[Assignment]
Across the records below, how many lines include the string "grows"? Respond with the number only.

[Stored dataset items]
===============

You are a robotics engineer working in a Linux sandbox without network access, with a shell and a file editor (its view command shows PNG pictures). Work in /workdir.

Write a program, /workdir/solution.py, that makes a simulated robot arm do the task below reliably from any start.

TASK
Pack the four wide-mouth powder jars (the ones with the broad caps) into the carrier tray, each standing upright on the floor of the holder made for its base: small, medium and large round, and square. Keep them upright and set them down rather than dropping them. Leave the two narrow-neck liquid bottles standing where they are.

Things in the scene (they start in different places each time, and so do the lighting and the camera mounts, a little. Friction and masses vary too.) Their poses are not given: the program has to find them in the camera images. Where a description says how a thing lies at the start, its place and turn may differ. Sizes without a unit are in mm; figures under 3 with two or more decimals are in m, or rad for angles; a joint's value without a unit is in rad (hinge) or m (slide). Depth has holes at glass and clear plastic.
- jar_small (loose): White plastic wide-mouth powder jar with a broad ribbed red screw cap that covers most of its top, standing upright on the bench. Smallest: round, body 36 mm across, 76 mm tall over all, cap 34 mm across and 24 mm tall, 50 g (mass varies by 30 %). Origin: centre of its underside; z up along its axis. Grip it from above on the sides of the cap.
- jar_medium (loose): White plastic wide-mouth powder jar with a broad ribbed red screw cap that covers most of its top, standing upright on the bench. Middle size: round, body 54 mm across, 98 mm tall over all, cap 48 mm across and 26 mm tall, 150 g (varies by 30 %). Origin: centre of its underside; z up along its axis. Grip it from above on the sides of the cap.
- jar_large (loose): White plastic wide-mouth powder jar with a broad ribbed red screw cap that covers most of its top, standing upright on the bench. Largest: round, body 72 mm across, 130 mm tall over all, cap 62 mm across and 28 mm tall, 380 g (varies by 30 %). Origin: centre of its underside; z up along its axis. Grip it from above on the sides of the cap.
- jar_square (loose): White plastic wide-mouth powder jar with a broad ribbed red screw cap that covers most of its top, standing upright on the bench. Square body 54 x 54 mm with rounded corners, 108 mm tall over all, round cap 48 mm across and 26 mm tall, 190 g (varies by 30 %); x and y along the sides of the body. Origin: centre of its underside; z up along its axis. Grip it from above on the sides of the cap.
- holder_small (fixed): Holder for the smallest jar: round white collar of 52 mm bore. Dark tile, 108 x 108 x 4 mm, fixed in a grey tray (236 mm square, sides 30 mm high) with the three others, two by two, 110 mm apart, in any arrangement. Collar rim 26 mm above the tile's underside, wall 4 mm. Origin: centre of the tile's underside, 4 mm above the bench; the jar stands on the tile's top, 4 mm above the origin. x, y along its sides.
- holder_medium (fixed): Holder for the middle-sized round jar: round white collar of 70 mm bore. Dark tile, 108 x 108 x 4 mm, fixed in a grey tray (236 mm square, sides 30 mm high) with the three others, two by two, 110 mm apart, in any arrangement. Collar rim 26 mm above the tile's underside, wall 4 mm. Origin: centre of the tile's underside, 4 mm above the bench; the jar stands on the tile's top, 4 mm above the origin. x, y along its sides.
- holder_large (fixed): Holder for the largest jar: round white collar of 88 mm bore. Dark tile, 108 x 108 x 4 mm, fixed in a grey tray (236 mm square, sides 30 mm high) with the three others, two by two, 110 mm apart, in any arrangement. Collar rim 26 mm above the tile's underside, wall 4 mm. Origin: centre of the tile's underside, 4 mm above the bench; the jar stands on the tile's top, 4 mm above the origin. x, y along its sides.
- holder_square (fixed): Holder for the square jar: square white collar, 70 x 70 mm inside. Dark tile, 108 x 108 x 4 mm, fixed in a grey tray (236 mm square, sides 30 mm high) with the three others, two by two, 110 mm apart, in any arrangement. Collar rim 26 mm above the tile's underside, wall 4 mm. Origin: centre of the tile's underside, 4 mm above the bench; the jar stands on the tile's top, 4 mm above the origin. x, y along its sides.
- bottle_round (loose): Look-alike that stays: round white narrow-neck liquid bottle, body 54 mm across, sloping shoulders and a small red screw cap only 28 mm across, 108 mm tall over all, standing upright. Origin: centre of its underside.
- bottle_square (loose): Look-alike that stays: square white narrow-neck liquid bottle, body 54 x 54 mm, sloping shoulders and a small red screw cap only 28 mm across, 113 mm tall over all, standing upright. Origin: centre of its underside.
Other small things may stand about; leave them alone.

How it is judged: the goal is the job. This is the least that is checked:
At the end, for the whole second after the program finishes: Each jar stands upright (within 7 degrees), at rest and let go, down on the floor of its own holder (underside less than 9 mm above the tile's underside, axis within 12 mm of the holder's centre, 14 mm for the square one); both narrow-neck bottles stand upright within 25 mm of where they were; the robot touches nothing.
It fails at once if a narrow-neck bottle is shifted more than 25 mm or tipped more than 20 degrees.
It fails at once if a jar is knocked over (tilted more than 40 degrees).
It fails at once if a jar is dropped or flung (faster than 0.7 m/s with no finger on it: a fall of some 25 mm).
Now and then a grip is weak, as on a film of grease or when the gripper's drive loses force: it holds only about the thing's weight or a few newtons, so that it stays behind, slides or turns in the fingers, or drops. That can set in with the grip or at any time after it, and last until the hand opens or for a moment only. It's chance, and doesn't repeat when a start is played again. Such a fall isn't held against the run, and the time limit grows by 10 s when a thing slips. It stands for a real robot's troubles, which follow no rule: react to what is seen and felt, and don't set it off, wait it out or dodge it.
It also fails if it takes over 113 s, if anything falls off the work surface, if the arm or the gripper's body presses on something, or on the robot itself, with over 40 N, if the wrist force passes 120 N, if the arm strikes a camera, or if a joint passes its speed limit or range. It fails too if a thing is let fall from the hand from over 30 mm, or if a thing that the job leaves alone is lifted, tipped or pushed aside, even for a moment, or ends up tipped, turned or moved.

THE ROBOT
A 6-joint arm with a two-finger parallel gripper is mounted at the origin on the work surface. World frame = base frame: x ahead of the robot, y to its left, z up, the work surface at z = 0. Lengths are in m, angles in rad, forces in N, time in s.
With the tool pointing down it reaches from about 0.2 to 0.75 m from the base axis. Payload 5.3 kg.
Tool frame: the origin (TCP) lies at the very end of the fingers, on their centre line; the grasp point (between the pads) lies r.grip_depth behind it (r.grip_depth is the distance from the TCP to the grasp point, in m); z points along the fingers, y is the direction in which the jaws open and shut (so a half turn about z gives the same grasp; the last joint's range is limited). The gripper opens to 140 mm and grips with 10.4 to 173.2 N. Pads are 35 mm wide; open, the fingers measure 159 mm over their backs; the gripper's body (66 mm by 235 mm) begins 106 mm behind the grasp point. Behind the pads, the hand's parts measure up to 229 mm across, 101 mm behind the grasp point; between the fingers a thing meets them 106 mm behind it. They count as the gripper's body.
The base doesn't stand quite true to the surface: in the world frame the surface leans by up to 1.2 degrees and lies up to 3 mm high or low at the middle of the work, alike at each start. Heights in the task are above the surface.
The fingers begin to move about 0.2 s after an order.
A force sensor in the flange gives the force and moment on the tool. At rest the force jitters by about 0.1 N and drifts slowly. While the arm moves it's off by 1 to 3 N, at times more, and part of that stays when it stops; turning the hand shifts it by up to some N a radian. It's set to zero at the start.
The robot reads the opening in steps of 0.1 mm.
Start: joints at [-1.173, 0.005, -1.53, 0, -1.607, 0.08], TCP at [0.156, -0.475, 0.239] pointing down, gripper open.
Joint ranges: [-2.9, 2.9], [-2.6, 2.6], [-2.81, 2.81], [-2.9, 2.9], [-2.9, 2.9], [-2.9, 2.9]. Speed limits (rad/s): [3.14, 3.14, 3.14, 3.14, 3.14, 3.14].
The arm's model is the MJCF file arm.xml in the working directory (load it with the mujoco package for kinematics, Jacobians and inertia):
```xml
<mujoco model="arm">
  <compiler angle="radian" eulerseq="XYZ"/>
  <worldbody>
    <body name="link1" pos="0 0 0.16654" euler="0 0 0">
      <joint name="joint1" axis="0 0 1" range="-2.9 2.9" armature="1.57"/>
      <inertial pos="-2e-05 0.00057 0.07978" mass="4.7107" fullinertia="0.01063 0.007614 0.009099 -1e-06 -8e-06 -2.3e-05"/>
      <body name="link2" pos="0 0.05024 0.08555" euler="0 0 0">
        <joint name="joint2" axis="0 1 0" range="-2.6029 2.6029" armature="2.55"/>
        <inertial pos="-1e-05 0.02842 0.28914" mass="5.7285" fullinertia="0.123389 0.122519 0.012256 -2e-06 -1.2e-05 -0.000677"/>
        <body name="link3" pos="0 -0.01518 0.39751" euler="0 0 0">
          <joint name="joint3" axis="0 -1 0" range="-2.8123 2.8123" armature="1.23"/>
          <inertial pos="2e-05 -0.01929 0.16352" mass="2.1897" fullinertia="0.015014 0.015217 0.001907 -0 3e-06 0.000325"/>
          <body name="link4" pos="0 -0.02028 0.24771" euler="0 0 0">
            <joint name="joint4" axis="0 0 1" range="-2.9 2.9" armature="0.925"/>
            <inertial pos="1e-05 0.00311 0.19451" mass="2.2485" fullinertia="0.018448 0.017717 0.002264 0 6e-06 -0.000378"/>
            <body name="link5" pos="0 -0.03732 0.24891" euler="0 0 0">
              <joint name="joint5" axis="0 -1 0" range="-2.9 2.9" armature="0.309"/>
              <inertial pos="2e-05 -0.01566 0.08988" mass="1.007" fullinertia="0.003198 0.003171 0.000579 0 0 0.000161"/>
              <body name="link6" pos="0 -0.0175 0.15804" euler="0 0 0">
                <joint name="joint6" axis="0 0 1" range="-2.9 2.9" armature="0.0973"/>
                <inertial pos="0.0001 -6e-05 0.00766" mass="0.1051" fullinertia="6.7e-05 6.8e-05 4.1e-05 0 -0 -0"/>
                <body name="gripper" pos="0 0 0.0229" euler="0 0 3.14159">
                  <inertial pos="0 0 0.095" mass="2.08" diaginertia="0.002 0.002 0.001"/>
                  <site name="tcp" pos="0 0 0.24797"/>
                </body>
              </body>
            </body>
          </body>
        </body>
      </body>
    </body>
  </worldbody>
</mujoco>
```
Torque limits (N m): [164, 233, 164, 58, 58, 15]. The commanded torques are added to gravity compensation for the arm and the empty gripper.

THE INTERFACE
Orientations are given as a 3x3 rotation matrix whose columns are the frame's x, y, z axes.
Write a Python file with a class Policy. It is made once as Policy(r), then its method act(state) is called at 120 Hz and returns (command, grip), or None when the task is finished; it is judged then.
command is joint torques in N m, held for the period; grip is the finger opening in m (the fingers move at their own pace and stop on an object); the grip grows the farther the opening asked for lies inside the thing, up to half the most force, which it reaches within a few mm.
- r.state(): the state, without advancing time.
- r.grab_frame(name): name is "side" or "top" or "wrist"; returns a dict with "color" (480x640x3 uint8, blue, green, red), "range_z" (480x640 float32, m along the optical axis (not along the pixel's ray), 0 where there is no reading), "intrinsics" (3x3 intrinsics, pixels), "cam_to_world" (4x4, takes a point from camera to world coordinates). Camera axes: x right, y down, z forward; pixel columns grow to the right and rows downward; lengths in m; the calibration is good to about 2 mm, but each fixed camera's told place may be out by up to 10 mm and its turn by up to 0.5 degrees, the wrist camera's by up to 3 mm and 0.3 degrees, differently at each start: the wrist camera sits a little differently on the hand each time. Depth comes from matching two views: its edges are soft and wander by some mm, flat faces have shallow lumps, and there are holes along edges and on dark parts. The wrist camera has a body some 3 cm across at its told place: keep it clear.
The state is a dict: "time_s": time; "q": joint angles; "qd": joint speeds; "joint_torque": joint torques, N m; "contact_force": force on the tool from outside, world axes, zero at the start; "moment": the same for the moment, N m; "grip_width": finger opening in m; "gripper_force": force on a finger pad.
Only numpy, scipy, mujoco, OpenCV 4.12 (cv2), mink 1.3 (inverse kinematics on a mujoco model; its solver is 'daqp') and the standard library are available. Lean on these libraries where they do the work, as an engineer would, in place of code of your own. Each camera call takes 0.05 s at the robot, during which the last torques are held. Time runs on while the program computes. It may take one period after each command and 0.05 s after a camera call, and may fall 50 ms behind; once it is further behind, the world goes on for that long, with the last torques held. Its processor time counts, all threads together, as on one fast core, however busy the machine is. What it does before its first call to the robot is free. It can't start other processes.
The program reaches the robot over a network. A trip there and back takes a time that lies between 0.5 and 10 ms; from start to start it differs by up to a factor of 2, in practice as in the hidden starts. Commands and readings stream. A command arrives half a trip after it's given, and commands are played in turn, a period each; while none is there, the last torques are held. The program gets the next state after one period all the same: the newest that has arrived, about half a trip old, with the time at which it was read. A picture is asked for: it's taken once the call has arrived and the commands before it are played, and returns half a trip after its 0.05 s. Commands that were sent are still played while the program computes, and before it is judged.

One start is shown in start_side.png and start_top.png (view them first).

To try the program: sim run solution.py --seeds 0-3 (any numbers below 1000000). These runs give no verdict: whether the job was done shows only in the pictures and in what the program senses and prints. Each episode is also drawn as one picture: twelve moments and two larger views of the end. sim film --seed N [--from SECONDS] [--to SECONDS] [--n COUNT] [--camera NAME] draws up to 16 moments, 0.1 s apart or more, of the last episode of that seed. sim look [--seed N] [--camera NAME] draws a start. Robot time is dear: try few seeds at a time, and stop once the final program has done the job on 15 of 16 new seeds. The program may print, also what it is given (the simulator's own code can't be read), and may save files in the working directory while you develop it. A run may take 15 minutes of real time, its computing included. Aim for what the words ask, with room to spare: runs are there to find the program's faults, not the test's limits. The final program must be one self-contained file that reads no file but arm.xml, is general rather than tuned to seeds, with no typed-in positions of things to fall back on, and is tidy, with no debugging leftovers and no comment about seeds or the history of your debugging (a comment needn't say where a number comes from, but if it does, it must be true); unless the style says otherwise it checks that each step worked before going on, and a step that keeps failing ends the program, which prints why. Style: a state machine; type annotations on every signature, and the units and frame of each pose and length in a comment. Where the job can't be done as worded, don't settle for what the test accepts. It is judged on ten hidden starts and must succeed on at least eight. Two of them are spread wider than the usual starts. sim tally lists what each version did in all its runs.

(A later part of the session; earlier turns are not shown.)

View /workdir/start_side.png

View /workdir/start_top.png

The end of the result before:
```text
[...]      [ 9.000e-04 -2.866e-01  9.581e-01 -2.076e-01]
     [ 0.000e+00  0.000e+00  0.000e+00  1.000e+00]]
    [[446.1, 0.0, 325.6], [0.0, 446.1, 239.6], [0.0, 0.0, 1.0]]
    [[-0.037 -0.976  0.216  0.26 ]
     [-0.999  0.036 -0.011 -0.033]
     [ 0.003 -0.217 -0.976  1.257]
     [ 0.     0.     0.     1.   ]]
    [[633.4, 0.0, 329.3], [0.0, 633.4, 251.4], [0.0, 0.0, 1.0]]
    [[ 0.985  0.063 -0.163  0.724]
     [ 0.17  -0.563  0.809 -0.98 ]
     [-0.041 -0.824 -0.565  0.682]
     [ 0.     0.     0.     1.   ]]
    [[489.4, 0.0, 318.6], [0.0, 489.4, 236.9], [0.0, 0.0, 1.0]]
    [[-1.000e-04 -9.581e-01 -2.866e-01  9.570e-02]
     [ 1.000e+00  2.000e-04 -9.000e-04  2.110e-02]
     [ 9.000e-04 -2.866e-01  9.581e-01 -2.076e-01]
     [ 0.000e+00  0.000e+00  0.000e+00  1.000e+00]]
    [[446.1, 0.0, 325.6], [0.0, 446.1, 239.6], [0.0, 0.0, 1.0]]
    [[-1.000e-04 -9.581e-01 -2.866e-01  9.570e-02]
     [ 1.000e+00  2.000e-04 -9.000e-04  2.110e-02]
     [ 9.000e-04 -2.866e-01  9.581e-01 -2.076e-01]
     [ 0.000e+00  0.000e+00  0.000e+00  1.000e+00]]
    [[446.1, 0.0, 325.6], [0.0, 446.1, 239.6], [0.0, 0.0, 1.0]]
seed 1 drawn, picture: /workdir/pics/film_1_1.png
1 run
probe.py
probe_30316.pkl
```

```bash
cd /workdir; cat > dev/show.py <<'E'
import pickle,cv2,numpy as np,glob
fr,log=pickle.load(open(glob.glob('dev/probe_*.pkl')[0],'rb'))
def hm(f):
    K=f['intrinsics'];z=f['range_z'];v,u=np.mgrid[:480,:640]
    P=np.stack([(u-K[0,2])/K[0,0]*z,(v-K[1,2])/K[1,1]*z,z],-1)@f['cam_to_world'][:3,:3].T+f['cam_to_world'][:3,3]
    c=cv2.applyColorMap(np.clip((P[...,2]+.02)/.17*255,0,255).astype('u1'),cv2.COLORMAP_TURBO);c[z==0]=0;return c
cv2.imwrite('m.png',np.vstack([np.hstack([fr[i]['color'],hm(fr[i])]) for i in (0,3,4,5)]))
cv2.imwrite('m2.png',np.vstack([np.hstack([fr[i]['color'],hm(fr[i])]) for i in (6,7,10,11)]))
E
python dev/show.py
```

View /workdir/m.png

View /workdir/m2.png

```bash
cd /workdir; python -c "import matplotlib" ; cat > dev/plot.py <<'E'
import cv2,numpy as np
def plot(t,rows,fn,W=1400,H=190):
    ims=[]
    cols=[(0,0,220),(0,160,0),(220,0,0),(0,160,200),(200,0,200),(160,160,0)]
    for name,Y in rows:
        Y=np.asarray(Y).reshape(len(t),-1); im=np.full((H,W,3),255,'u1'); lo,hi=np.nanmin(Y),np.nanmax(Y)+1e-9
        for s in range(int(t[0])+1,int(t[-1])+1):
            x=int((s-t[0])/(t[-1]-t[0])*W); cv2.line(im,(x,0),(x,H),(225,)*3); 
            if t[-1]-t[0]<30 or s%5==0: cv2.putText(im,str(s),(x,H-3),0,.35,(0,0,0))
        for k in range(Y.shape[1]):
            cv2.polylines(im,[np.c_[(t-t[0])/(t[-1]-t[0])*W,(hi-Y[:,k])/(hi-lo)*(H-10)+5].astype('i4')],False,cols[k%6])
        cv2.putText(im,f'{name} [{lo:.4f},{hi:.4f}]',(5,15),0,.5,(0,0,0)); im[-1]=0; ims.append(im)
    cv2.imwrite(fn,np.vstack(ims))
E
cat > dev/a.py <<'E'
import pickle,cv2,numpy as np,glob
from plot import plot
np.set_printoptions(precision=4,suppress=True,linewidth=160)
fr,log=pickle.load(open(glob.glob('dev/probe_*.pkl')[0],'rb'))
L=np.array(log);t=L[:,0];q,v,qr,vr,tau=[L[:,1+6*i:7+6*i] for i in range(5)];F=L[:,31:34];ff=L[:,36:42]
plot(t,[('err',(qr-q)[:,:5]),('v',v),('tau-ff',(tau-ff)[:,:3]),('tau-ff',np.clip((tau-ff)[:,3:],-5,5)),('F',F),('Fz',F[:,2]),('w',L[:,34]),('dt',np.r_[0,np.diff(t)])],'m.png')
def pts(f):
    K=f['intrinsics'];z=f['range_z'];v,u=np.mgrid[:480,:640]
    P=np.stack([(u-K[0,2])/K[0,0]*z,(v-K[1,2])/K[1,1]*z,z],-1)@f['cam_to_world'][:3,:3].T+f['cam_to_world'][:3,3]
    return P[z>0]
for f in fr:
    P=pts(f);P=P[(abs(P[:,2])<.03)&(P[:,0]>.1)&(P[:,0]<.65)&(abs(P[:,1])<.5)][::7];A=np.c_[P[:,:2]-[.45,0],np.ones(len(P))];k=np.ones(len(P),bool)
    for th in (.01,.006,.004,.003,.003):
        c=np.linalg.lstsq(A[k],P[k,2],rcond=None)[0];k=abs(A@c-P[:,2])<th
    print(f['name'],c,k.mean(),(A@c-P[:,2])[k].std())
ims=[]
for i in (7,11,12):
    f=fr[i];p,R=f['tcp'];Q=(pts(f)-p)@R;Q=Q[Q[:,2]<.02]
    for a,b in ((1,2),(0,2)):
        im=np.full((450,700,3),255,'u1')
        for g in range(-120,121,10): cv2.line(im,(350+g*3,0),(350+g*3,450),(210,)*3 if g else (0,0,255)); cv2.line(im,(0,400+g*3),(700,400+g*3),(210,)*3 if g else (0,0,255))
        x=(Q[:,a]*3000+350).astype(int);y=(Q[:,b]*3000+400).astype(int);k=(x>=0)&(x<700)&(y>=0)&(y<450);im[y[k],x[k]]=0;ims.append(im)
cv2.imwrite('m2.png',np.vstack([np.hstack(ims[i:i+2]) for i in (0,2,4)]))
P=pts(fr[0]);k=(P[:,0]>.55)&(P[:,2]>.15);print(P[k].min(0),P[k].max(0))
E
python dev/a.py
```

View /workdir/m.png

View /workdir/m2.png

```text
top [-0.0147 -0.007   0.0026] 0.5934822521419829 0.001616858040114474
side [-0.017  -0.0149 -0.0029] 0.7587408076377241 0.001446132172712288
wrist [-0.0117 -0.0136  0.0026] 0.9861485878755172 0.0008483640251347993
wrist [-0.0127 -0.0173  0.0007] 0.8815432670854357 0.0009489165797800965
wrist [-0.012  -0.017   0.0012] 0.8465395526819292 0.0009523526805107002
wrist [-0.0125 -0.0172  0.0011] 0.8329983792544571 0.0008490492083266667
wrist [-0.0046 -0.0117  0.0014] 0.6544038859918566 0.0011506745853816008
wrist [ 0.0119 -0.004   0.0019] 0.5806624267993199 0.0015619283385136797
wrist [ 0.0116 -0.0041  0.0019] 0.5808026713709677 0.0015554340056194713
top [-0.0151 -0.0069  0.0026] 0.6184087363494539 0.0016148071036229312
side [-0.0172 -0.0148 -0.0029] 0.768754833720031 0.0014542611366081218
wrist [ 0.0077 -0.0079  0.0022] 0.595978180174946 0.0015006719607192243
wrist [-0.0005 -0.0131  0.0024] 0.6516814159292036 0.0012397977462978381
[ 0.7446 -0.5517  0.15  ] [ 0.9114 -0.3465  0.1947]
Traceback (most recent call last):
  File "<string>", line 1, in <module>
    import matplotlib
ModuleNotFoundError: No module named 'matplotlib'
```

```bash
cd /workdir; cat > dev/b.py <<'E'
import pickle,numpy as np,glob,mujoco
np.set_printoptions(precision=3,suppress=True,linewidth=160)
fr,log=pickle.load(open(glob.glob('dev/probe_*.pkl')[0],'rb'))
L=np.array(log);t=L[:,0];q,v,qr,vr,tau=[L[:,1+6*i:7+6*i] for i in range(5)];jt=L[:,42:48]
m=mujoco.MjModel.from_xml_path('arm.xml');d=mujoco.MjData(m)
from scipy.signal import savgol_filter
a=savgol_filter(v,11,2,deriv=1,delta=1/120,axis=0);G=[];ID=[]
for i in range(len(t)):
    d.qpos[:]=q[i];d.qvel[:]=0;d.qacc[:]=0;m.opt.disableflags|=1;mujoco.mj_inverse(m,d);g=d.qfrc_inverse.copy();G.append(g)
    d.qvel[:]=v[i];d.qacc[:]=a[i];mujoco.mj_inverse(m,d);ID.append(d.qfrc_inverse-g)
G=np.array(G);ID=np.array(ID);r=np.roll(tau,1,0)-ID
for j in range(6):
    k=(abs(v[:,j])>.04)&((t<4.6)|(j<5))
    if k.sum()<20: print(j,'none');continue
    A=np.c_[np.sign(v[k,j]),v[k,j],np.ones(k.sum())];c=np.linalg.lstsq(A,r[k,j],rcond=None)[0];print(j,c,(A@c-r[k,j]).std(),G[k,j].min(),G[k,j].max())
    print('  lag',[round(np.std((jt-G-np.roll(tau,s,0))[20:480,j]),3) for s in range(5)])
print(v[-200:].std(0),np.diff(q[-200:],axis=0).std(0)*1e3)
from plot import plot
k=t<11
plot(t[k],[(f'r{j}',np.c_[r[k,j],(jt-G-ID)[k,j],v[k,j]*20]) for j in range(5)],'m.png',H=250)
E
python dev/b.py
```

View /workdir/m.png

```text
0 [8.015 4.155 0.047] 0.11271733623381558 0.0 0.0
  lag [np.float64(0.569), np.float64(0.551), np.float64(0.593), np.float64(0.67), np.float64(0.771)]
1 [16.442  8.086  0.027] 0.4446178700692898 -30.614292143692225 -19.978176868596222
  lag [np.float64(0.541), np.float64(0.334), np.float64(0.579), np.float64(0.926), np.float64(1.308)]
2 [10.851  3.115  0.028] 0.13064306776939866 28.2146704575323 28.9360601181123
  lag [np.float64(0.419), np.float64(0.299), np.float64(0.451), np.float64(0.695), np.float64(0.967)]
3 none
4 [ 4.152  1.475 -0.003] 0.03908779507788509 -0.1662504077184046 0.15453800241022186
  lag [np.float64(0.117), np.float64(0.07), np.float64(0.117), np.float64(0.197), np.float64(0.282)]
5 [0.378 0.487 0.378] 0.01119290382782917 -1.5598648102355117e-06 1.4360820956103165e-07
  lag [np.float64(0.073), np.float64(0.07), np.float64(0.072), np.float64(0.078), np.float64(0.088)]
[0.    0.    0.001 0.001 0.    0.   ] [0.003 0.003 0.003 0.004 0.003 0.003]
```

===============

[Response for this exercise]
2